Ottawa

Harper and Newfoundland: a mystery solved

Glimpse at last-minute brokering offers a closer look at Nigel Wright’s work on trade files

Fascinating story today out of St. John’s, where Newfoundland and Labrador premier Kathy Dunderdale told a business lunch that a deal to announce a federal loan guarantee for Muskrat Falls almost fell apart last November when Harper demanded she deregulate the province’s fish-processing industry in return for the favour. In one of a few versions of the story, she slammed the phone down on Nigel Wright, then Harper’s chief of staff, rather than accede to the demand.

Dunderdale’s version is obviously self-serving — she positions herself as a defender of Newfoundland and Labrador fish-processing plants against bullies in Ottawa and Brussels who would take them away — but a source familiar with the federal position on these last-minute negotiations tells me her version is broadly accurate.

What’s striking is that the deregulation Dunderdale was asked to agree to was demanded by Harper’s PMO as part of the CETA negotiations with Europe. The second-largest provincial delegation at Canada-EU negotiations has often been Newfoundland’s, as the province has long been wary, under Dunderdale and her predecessor Danny Williams, about big trans-atlantic competition for the province’s fishery.

This excellent feature, written at the time by the Halifax Chronicle Herald’s Paul McLeod, will remind you how wild the home-stretch negotiations were.

At The Chronicle Herald we had already put our story on the Friday announcement to bed, confident because we had confirmed the event through multiple, unrelated sources.

 Then our sources started calling us back. The deal was off.Finally the deal was back on, and Harper flew out East to make the announcement.

So here’s what’s striking. First, that the PMO tried to add  a condition to the PM’s appearance — to make it the condition of his presence — and, when rebuffed, blinked and followed through on the announcement anyway. Bluffers rarely have their bluffs called. When they do the results are sometimes surprising.

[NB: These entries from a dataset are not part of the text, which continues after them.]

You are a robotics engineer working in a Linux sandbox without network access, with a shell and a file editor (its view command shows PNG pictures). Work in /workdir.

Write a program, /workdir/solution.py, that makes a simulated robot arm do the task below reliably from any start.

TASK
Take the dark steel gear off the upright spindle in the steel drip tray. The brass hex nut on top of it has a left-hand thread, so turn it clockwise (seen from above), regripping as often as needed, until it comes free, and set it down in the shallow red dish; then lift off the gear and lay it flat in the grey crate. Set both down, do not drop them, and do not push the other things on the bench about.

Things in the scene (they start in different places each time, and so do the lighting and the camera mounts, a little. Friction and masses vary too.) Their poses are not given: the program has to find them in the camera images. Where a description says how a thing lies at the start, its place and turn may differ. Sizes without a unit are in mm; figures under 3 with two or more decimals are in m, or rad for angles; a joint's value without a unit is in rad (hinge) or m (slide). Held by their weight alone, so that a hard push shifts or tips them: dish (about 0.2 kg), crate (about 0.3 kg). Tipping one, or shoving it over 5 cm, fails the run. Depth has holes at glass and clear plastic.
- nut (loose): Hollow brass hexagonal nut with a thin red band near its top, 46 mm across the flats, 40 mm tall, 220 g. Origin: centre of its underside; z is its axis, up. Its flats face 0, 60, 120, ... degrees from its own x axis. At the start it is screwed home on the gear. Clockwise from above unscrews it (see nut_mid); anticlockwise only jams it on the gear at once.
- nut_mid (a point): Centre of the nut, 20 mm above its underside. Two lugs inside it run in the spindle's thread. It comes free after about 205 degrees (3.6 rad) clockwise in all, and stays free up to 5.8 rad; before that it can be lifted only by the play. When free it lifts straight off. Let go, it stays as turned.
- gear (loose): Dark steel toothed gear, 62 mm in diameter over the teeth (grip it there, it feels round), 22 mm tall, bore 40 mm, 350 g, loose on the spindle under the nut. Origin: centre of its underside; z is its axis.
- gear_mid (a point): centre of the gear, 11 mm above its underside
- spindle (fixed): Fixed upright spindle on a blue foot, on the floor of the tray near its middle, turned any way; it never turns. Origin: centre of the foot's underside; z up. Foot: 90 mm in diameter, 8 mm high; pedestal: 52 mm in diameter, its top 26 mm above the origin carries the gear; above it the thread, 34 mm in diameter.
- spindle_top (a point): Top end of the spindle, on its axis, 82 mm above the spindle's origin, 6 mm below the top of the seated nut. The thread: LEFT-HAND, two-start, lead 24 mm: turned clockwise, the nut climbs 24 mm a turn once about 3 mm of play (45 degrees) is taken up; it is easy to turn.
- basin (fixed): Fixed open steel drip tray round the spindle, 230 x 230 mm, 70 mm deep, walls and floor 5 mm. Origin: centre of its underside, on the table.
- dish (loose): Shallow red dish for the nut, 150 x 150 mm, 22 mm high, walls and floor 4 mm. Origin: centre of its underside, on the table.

Second, that the PM’s chief of staff was brokering the deal. This used to be the business of intergovernmental-affairs ministers, but Harper hasn’t had one of those worth mentioning since Mike Chong quit in 2006. A lot of power on these fast-moving files is concentrated in, basically, one guy. Who incidentally just quit.

Third, that Wright was trying to herd the provinces to get a CETA deal six months ago and that the specific bone of contention remains outstanding. If CETA was Wright’s file, if his purported legendary touch on trade issues hit a speed bump this big, and if half a year has gone by since then, and if Wright’s gone now, then one starts to think CETA isn’t going great.

But note that in McLeod’s article Harper actually talks about the timing of the Muskrat Falls announcement, which came all of four days after the federal cabinet signed off on the loan guarantee.

“Let me be frank about this. Our view is we worked on it for a long time but that once we concluded it we wanted to make the announcement quickly,” said Harper.

 “It’s a very big deal, and as leaders, we want to announce what is done, not wait for other people to leak it out for us.”

The same modus operandi would have CETA continuing to look like a mess until just before, or just after, Harper attends the G8 in Northern Ireland on June 17-18. He would either complete the deal in time to announce it at the summit, or crunch it with European officials at the summit and announce it somewhere else, days later. Hell if I know.

But if we get to the end of June and there’s no deal, it’s going to start to look like Wright’s ability to work magic on trade files started to fall apart last November at Muskrat Falls.